Clown hysteria is showing no signs of slowing down. On the contrary, the frenzy seems poised to take a deadly turn.
What began as spooky news of clowns terrorizing a South Carolina neighborhood has evolved into national -- and international -- sightings, including some in which clowns have been seen sporting weapons or trying to scare children. Various schools have shut down due to clown-related threats, and some have banned clown costumes from any Halloween-related activities.
Citizens have begun to fight back, showing pranksters and clowns they are not amused by the growing "scare" phenomenon. A woman in Auburn, Maine, reportedly chased off a sinister clown after pulling out a 9mm pistol.
The woman, whose identity was kept private, told the Lewiston-Auburn Sun Journal a clown threatened her while she was sitting on her porch. "He had a red Afro wig on and a red nose. The smile was creepy -- the painted-on one," she told the paper.

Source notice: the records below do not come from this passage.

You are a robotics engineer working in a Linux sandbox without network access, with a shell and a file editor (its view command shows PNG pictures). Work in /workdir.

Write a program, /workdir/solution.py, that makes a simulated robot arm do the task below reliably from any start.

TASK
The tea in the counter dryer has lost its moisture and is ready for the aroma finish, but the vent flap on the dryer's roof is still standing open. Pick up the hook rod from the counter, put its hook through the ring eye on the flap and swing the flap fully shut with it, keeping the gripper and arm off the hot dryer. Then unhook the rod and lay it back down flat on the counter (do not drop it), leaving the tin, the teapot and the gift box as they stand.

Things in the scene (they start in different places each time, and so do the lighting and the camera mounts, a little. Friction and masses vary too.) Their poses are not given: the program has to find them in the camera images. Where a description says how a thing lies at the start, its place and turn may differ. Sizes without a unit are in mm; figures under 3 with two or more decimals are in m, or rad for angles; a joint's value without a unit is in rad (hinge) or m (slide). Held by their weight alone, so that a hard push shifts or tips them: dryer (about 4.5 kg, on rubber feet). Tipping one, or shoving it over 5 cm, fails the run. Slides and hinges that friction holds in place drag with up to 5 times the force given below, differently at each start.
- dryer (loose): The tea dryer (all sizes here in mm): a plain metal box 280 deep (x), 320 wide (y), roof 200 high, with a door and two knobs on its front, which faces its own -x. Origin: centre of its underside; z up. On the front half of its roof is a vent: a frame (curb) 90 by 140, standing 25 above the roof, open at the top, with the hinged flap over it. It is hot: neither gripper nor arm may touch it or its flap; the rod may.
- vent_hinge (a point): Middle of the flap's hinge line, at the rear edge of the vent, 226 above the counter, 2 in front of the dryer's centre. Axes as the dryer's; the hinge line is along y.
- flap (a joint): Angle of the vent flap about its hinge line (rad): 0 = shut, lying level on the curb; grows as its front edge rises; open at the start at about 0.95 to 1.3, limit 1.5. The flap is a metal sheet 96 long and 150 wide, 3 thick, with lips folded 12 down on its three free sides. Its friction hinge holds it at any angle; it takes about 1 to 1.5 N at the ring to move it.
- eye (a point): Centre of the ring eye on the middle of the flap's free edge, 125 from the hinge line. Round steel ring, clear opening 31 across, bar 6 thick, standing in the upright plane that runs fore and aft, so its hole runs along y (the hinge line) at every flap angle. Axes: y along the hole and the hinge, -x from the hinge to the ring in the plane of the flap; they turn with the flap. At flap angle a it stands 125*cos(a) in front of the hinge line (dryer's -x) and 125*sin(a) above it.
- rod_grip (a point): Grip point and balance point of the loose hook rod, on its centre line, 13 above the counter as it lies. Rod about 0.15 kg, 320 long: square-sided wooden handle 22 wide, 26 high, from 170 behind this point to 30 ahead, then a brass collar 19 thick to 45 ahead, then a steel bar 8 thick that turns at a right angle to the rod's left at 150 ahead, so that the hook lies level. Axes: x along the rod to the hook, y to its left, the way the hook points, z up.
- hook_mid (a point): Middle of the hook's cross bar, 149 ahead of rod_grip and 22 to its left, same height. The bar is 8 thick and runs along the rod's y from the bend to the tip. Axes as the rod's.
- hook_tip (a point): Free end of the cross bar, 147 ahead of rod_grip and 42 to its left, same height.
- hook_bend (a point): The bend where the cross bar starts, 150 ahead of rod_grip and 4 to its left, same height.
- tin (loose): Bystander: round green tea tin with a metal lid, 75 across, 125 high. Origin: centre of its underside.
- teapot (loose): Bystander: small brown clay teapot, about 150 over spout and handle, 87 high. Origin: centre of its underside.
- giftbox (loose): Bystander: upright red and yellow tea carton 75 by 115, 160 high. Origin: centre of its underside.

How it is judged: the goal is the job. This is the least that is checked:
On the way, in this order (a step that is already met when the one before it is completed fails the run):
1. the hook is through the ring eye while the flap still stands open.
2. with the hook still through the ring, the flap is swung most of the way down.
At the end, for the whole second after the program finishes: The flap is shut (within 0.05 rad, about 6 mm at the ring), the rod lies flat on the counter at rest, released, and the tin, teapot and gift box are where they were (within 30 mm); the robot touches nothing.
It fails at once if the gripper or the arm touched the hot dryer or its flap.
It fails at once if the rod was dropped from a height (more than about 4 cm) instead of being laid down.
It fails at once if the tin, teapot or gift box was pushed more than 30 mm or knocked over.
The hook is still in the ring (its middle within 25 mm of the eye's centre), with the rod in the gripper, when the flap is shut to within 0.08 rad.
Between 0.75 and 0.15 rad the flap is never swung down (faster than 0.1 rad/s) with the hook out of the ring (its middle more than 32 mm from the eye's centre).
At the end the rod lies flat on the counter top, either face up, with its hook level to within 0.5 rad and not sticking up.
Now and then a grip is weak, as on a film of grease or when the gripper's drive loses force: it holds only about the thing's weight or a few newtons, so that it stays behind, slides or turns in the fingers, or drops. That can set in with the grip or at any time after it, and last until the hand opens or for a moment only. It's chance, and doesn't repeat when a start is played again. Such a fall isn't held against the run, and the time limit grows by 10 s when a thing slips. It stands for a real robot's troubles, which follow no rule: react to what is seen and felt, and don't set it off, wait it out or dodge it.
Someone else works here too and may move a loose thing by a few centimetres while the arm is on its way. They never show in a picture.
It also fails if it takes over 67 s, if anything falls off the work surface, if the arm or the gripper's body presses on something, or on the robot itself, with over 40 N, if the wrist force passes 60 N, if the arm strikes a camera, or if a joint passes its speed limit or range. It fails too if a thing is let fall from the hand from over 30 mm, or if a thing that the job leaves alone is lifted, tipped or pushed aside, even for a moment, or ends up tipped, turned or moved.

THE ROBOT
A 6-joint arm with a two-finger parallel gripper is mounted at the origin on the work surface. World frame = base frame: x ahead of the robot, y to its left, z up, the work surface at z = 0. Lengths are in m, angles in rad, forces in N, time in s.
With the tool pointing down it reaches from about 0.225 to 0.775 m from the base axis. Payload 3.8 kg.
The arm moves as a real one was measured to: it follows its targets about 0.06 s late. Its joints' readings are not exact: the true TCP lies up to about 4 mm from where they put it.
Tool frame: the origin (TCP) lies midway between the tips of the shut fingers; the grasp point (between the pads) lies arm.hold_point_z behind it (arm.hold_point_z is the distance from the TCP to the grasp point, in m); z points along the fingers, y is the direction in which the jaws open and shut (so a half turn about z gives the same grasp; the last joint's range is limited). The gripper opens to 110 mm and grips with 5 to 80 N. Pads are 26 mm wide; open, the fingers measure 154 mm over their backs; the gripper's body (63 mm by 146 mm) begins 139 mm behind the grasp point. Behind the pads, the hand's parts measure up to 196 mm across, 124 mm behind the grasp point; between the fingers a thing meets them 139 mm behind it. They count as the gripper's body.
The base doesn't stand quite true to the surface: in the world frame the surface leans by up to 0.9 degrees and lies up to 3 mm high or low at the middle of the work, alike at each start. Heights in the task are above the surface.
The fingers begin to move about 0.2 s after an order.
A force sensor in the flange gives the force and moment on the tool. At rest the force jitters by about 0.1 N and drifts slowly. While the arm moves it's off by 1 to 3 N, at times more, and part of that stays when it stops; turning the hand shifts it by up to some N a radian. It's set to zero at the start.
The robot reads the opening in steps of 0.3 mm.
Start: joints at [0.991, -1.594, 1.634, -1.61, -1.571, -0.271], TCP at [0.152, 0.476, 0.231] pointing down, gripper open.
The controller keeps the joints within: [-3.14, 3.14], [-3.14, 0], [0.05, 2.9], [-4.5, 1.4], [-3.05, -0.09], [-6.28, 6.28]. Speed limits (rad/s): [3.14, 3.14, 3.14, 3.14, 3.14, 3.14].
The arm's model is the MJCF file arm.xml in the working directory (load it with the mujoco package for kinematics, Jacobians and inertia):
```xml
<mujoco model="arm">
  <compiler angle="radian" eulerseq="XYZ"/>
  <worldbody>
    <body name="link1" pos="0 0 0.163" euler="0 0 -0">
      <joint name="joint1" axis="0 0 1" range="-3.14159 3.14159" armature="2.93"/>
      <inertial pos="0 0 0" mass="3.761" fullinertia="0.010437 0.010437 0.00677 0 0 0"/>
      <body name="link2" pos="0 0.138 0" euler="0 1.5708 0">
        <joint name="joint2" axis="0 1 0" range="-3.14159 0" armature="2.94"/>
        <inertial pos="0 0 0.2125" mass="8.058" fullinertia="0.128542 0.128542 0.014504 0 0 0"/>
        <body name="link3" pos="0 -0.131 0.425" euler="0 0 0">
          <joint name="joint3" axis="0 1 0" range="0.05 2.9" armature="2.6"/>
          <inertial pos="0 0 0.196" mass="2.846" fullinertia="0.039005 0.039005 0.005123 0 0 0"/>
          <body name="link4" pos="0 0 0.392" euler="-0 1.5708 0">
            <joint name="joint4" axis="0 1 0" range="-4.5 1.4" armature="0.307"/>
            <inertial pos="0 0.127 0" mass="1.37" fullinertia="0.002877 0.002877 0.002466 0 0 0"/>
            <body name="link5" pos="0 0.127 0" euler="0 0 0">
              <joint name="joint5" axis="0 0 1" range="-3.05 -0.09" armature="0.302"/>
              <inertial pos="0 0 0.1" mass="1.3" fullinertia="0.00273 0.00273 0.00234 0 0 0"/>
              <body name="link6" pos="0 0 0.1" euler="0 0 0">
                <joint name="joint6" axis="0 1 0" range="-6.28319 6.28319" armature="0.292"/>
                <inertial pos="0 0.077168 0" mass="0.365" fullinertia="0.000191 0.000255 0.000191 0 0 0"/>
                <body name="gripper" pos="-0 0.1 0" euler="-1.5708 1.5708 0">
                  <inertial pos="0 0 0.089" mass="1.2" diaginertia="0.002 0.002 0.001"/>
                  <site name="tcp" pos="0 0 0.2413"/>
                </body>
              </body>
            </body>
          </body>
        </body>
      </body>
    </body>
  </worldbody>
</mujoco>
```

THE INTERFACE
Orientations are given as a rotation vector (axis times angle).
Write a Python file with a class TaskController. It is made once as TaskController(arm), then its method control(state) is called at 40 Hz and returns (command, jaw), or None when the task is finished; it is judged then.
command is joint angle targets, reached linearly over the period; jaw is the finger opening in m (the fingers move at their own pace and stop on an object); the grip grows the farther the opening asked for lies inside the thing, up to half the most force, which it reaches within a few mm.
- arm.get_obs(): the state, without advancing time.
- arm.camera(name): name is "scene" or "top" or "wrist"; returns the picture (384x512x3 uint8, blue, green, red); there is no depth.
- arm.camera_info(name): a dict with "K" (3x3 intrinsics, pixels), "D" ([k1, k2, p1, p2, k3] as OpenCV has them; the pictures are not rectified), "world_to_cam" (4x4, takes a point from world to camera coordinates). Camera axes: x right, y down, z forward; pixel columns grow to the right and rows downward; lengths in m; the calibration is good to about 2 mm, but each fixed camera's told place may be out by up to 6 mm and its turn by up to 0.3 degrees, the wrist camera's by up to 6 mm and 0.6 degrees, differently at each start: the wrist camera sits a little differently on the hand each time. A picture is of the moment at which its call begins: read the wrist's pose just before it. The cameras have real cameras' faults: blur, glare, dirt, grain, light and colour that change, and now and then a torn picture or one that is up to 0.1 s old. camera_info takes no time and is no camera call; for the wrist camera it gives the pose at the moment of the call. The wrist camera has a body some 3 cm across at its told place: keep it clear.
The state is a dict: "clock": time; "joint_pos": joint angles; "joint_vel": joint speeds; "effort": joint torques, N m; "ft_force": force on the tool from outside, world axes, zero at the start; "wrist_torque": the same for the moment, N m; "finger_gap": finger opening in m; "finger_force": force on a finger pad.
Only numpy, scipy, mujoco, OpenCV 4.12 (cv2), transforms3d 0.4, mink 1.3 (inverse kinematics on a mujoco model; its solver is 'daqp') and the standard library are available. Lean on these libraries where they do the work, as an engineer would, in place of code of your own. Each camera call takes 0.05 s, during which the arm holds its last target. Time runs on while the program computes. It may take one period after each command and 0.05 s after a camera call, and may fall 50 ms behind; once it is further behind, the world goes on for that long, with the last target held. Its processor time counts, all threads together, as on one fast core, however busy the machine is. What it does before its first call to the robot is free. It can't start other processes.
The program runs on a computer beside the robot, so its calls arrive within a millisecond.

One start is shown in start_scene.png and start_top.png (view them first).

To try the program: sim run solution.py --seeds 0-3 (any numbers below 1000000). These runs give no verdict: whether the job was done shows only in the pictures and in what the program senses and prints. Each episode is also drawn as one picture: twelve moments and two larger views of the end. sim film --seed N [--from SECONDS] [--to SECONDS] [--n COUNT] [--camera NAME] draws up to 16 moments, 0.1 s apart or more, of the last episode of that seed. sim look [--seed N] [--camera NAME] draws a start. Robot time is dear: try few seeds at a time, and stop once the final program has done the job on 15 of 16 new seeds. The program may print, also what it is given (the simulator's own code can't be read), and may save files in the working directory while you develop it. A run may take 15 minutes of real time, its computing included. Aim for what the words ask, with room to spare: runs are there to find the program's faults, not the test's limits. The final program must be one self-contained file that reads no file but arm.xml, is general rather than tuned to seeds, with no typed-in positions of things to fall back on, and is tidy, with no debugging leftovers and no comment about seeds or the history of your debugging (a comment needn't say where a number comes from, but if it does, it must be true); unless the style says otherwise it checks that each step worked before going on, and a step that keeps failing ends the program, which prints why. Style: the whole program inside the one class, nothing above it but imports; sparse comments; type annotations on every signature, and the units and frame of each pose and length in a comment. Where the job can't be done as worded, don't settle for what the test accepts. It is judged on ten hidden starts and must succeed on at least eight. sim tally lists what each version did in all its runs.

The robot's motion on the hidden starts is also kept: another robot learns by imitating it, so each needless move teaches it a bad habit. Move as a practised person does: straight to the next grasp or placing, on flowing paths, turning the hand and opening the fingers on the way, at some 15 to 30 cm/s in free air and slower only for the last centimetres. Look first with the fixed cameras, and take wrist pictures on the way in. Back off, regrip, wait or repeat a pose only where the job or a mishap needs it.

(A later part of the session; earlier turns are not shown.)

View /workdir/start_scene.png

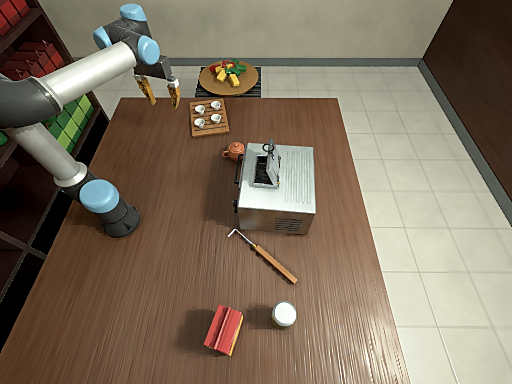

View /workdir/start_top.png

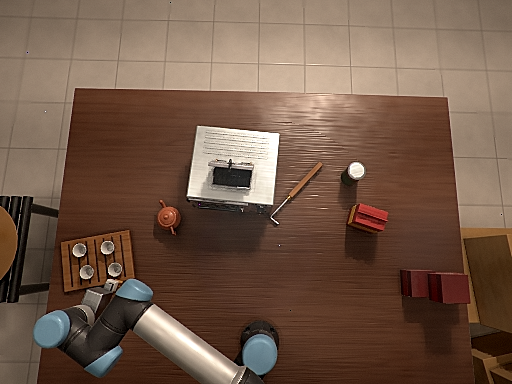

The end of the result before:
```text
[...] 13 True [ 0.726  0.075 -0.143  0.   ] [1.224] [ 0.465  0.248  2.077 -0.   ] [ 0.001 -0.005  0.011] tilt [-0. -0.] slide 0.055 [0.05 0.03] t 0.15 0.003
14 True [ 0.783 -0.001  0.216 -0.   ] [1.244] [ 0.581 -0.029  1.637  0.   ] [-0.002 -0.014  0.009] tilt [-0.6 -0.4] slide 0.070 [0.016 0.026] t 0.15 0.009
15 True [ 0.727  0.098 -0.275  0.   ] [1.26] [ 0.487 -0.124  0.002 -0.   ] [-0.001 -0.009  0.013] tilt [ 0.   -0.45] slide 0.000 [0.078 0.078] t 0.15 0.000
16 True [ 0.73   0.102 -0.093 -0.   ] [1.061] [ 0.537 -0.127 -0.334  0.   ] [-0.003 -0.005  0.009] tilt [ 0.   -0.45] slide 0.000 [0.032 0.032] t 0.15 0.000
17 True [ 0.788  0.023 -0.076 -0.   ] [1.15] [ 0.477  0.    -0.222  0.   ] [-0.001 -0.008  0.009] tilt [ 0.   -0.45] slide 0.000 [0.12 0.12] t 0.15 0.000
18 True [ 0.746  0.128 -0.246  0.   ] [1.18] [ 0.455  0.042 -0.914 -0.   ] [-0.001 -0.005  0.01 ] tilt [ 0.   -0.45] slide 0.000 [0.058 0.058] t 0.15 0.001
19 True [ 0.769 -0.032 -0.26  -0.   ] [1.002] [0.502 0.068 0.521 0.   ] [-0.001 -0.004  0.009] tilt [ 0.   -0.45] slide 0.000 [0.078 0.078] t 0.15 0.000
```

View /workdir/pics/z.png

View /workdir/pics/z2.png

The clown proceeded to make a gun with his hand and point it at her. The 49-year-old woman was armed with her own legal firearm and pulled the weapon out -- spooking the clown off.

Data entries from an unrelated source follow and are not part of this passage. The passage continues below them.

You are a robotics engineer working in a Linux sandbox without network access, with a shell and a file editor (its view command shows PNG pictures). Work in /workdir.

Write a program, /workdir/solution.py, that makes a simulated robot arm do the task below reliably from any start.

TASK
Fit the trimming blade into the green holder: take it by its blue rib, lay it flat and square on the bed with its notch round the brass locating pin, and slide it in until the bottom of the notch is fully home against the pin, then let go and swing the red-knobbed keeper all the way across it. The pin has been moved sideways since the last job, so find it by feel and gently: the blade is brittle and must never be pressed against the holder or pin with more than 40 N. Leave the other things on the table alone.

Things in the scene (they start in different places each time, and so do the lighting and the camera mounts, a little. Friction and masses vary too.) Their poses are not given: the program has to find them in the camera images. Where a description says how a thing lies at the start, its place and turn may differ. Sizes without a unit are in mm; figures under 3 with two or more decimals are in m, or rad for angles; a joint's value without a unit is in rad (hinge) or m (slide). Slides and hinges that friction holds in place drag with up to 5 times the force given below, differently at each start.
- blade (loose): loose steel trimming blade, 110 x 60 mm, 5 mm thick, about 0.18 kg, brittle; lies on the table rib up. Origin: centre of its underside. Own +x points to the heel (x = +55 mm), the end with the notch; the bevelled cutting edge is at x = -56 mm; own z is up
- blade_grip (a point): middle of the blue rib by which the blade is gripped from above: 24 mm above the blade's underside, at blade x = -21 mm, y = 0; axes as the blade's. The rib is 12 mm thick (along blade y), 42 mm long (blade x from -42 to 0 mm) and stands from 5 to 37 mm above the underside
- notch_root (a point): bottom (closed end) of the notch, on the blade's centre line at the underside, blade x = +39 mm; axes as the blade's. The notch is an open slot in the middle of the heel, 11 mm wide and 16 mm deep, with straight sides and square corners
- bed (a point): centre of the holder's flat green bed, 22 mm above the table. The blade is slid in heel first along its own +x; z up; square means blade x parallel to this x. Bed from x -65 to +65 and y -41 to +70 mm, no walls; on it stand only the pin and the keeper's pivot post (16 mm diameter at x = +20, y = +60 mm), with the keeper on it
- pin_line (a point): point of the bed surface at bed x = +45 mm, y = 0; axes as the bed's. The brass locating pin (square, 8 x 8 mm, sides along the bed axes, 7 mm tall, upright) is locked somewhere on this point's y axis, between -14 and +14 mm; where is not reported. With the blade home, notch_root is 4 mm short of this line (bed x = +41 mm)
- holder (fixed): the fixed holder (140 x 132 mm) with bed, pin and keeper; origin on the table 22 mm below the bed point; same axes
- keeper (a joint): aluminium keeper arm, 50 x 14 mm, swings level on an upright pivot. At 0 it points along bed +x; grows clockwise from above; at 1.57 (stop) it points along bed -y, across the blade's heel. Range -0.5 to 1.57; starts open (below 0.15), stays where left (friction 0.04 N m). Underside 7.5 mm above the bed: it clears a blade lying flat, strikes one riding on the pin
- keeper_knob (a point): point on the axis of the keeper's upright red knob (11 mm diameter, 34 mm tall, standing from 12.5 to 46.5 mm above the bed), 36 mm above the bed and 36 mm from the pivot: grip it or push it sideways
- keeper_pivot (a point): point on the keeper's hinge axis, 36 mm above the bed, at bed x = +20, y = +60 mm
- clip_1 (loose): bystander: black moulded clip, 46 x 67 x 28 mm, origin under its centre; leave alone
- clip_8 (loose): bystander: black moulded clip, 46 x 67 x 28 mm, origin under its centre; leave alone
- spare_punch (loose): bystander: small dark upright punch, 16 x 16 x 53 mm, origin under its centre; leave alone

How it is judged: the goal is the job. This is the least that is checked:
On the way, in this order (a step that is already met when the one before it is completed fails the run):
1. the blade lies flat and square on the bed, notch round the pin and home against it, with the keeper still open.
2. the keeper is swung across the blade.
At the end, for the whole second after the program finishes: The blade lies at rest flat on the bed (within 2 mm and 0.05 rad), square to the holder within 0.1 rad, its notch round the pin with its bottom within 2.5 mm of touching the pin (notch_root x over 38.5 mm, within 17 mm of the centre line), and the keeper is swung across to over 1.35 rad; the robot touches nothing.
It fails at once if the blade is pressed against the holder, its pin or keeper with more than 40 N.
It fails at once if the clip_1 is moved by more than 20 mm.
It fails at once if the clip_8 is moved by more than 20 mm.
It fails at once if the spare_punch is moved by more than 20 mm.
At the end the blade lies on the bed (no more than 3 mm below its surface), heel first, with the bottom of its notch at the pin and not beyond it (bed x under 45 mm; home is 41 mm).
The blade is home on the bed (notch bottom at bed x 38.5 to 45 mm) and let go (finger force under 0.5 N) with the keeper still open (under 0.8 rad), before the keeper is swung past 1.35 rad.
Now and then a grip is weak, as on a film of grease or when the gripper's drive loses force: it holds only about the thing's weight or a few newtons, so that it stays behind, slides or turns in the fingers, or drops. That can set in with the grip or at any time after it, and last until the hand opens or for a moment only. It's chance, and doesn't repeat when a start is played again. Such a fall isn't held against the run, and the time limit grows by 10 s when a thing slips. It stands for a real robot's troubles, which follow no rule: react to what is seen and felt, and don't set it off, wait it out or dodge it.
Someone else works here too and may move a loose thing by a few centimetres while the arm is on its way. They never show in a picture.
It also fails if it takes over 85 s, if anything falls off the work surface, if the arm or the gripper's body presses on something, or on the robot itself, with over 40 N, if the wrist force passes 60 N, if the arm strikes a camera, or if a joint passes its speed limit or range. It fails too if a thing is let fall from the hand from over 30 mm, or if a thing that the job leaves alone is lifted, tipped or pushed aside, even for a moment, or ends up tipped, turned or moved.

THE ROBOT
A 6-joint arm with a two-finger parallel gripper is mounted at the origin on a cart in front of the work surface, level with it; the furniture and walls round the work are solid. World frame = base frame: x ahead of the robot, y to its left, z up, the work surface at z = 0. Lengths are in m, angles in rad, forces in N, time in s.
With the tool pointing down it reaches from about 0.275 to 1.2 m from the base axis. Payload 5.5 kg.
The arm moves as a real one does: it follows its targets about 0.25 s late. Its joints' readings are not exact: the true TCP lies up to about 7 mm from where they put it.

"I picked up my 9mm," she said. "I didn't point it at him directly, and said, 'Back at ya, clown.'"
"Professional clowns hope our businesses are not significantly impacted by the nastiness of a few demented individuals," a working clown told LifeZette.
A similar incident was reported by KFDA in Pampa, Texas. A man was working in his garage when two people dressed as clowns walked onto his front lawn. He told them to leave, but they kept walking toward him. He got out his own pistol and fired a warning shot -- motivating the clowns to scamper away.
While it's hard to tell how much of the clown phenomenon is based on overhyped stories and false reports (many online videos have been debunked), there is no doubt recent incidents have put a not-so-favorable spotlight on the clown industry and professional clowns. Their relationship with the public is at risk.
That relationship is so frayed that a "Clown Lives Matter" walk originally scheduled for Oct. 15 in Tuscon was canceled. "This is a peaceful walk to show clowns are not psycho killers. We want the public to feel safe and not be afraid," said a Facebook post before the cancellation. "So come out, bring the family, meet a clown and get a hug!"
But the march was called off due to "numerous death threats and harassment," said organizer Shelly Gutierrez in a Facebook post. She told news station KGUN9 she would plan another event "when things settle down a bit."
In Arizona, there have been several clown sightings around the University of Arizona and threats made to Phoenix and Mesa schools. Five teenagers were detained on suspicion of being behind the threats. Some had criticized the planned march for being insensitive to both recent news and the Black Lives Matter movement.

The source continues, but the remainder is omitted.